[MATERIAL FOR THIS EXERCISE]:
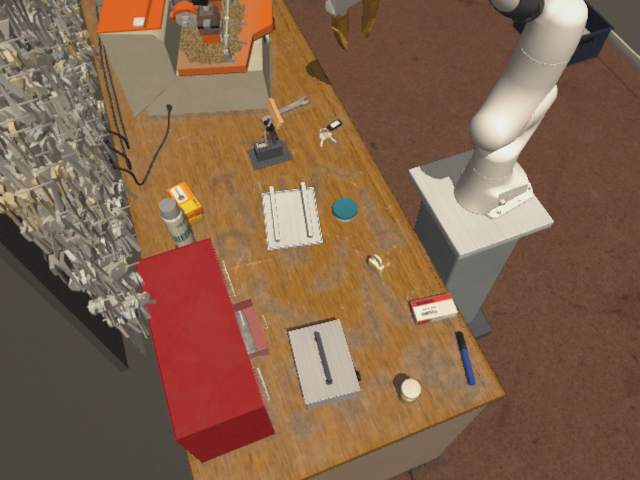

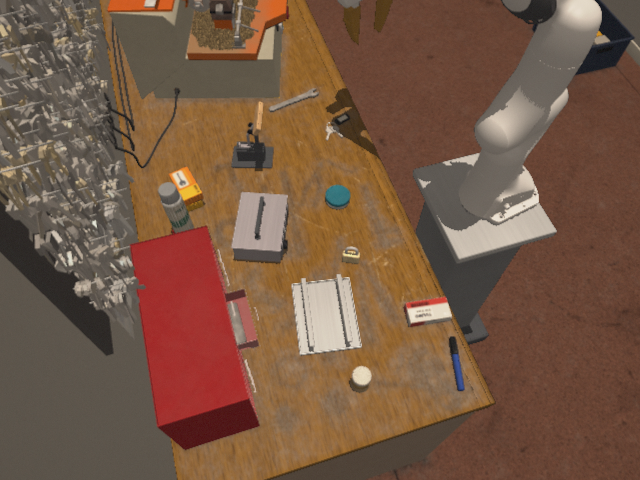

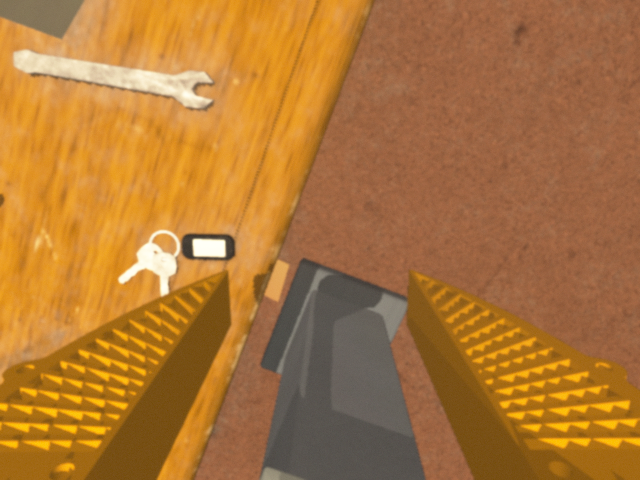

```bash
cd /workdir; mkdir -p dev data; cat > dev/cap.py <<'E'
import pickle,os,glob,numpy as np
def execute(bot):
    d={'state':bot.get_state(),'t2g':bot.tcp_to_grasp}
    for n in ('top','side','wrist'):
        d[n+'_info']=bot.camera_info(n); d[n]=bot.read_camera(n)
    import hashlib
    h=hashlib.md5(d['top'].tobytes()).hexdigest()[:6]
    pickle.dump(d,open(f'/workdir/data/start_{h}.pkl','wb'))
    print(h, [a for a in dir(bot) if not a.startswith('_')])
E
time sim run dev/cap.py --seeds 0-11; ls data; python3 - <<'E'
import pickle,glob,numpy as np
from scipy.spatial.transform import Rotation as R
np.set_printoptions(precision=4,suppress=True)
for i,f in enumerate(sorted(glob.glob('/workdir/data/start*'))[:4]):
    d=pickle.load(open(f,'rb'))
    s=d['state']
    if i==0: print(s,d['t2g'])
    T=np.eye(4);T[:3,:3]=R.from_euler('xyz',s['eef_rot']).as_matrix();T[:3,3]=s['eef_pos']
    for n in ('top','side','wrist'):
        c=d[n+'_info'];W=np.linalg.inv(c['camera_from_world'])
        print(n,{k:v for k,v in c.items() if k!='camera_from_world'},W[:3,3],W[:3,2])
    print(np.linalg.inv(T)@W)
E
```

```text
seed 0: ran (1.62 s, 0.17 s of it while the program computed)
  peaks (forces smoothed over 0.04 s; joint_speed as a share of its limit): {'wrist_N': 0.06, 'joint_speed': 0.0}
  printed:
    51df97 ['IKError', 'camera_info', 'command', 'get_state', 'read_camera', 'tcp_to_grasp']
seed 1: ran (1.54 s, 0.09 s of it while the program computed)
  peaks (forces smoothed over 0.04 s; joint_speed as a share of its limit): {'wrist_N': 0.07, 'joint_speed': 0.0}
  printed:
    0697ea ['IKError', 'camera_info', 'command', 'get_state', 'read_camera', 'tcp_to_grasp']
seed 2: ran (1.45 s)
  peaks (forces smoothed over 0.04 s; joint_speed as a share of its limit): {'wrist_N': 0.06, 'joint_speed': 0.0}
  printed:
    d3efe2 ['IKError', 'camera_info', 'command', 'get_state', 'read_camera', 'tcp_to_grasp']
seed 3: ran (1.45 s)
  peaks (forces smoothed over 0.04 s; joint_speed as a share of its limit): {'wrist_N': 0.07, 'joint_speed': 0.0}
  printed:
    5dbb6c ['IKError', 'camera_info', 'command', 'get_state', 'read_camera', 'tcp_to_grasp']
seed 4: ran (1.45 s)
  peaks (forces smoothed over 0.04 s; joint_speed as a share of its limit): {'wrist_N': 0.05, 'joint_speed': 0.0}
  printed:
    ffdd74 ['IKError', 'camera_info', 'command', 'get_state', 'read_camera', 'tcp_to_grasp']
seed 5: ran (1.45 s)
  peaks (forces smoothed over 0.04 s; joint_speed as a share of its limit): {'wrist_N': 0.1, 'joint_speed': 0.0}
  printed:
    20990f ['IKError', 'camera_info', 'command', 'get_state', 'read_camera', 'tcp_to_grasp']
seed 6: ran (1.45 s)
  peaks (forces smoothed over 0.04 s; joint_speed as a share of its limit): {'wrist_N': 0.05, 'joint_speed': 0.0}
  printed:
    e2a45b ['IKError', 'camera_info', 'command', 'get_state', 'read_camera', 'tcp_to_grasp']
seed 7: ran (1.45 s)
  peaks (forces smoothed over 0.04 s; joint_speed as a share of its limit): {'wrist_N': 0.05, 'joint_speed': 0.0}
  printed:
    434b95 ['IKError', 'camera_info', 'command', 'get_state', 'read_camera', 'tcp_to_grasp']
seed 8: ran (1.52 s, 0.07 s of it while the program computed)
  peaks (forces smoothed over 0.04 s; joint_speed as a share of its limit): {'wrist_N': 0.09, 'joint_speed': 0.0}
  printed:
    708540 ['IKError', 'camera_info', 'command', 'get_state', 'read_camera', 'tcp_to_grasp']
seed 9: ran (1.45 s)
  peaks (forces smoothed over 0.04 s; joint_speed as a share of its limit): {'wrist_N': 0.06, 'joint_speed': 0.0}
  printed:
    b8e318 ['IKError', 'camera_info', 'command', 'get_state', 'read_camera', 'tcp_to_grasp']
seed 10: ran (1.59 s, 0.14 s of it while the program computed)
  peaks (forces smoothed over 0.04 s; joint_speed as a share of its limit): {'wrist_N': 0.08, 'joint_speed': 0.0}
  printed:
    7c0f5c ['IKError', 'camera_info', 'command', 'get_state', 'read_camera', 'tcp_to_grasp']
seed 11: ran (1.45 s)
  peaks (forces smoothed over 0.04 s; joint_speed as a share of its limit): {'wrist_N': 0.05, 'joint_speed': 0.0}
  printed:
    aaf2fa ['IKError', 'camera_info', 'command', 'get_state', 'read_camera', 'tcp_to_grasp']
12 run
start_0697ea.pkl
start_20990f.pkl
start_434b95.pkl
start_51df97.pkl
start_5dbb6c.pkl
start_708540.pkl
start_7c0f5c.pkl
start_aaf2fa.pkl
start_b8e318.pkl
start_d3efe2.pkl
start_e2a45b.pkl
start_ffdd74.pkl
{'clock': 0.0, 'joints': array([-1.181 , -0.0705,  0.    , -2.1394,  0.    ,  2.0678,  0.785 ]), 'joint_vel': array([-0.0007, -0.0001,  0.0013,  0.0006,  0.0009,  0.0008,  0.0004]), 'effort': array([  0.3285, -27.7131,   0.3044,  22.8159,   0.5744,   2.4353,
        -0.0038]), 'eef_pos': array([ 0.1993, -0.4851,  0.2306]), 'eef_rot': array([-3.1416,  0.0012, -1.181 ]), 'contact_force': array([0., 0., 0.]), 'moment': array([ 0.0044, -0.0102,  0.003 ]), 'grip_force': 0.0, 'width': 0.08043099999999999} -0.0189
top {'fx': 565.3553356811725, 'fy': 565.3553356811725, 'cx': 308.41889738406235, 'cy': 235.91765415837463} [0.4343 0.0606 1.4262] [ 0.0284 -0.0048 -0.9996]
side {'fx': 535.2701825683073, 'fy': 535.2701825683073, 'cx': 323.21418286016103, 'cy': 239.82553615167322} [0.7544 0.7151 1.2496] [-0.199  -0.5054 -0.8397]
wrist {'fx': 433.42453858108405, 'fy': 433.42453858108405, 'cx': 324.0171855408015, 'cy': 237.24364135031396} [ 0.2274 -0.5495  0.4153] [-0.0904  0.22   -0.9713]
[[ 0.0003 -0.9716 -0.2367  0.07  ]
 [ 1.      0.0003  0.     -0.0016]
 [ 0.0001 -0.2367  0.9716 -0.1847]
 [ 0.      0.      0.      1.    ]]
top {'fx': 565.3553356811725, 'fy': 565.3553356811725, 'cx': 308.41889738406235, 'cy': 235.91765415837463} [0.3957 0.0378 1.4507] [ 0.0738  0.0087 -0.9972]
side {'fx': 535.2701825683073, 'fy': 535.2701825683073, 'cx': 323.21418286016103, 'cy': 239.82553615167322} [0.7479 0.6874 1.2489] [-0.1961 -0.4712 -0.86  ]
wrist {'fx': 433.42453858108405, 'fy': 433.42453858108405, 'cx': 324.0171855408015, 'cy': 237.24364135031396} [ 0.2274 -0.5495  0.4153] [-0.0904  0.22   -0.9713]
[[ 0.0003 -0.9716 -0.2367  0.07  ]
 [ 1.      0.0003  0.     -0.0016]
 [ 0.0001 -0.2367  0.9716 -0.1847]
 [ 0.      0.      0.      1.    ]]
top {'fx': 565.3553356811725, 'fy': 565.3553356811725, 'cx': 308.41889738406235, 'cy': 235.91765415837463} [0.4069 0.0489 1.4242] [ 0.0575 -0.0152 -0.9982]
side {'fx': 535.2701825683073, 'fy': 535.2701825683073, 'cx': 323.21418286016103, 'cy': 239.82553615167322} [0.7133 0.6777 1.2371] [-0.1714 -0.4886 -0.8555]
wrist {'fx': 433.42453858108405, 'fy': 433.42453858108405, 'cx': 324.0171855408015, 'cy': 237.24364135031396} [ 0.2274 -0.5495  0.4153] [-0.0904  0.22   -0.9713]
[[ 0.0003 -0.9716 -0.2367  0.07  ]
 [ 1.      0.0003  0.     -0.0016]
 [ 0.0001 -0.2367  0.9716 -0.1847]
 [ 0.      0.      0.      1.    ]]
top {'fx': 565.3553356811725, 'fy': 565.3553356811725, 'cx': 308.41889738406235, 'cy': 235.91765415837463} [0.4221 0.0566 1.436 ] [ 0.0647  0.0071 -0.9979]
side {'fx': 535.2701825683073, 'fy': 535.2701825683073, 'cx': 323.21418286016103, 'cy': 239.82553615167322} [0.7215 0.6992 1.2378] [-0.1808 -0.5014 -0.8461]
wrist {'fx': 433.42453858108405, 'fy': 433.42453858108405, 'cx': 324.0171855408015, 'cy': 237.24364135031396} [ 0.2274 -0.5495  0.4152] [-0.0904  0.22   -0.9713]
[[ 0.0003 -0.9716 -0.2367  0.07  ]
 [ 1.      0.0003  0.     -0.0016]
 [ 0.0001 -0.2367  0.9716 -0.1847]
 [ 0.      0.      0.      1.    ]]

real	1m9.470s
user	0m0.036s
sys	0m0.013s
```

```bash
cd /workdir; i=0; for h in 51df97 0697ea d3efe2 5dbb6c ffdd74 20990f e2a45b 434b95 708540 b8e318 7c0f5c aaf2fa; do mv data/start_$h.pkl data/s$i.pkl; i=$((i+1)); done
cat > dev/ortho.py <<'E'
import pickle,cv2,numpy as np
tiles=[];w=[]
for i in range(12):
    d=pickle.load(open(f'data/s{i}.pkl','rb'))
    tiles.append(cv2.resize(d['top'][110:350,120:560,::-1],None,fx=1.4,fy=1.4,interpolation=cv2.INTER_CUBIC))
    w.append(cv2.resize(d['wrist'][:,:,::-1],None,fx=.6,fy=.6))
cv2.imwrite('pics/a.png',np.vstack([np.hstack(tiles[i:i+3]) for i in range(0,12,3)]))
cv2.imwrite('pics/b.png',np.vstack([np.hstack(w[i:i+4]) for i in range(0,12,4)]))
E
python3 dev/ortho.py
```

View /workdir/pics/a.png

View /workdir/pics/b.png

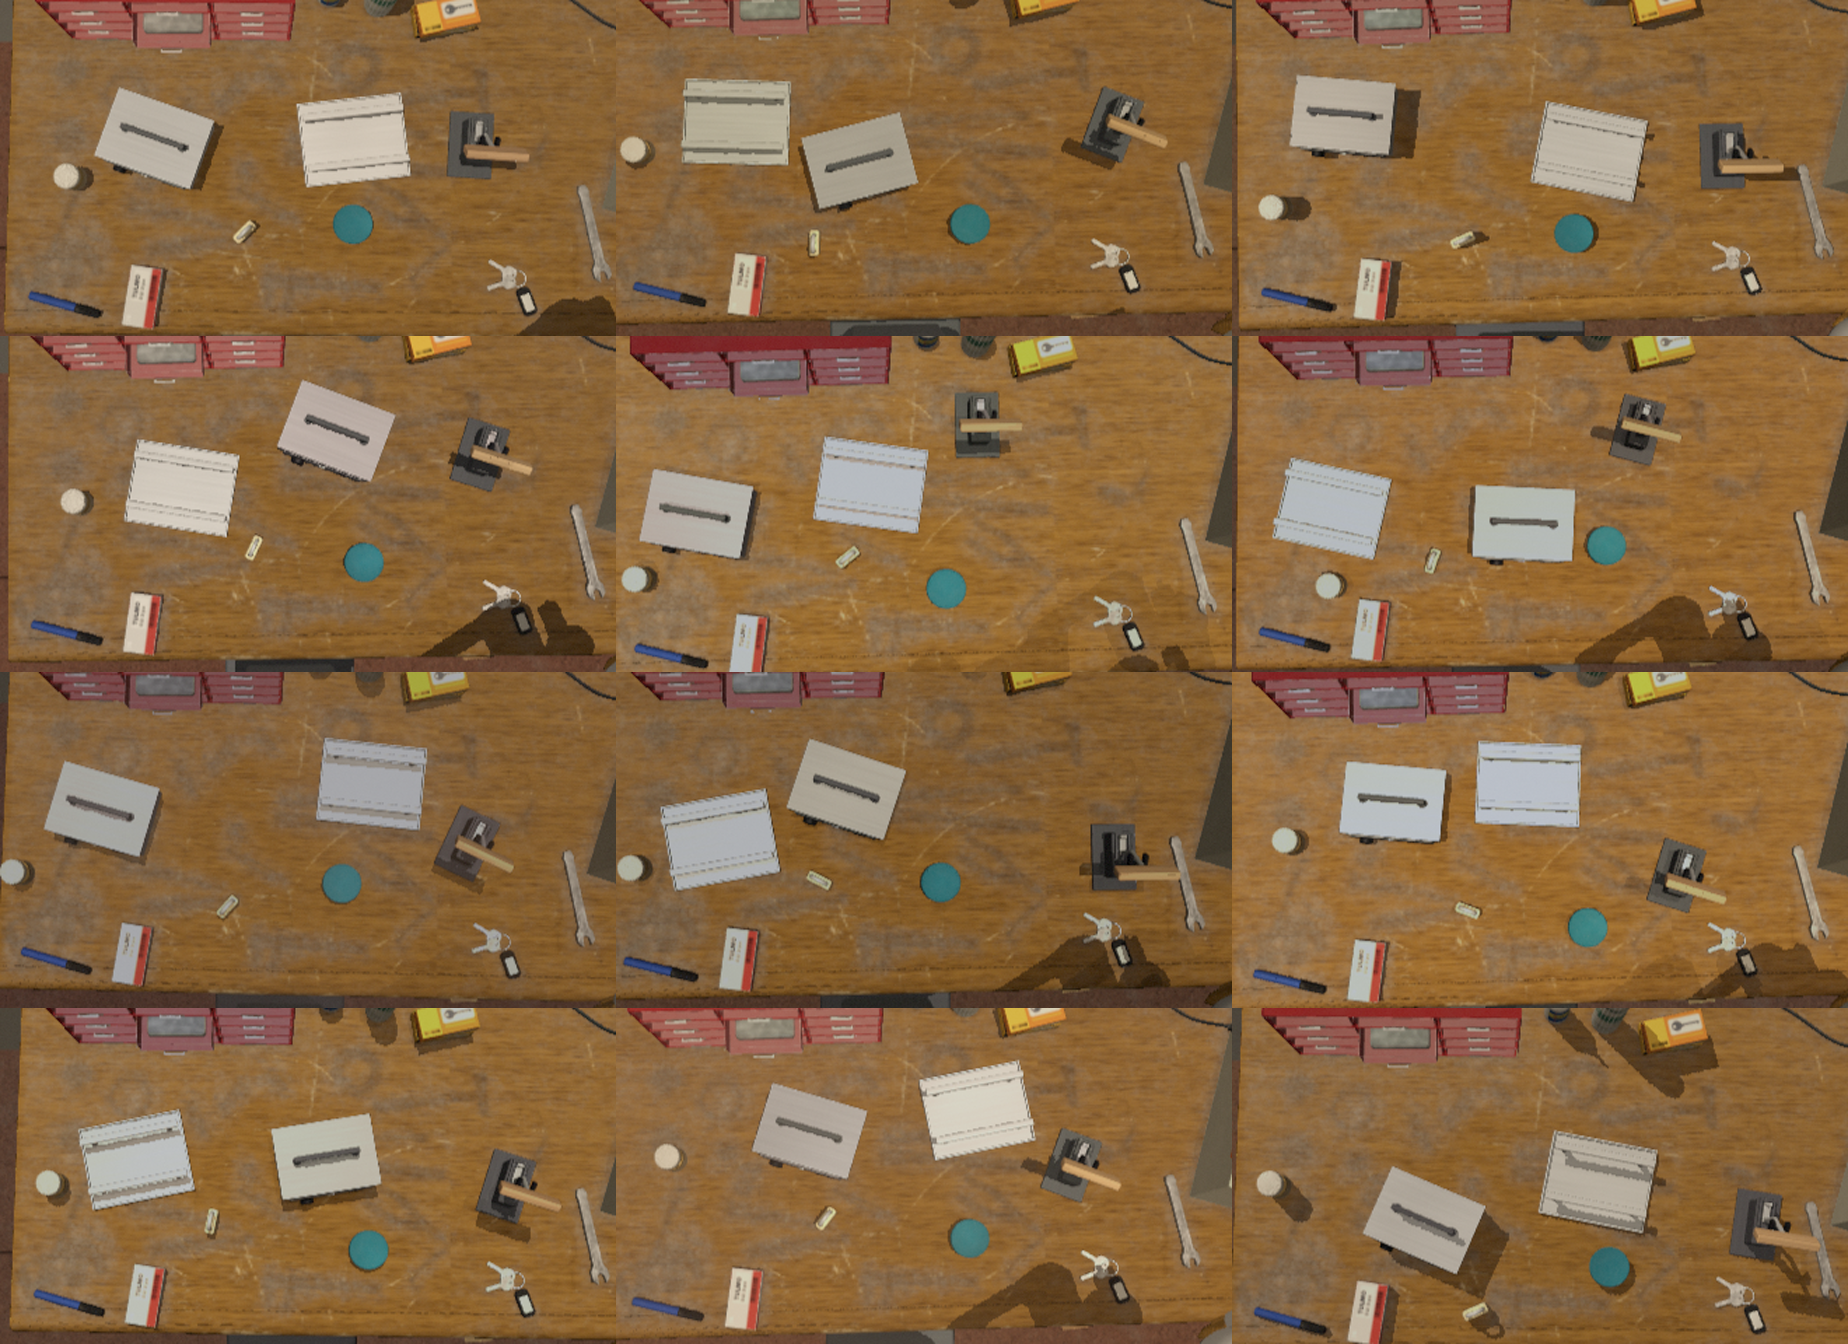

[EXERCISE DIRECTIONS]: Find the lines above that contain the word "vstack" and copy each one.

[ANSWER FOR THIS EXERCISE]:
cv2.imwrite('pics/a.png',np.vstack([np.hstack(tiles[i:i+3]) for i in range(0,12,3)]))
cv2.imwrite('pics/b.png',np.vstack([np.hstack(w[i:i+4]) for i in range(0,12,4)]))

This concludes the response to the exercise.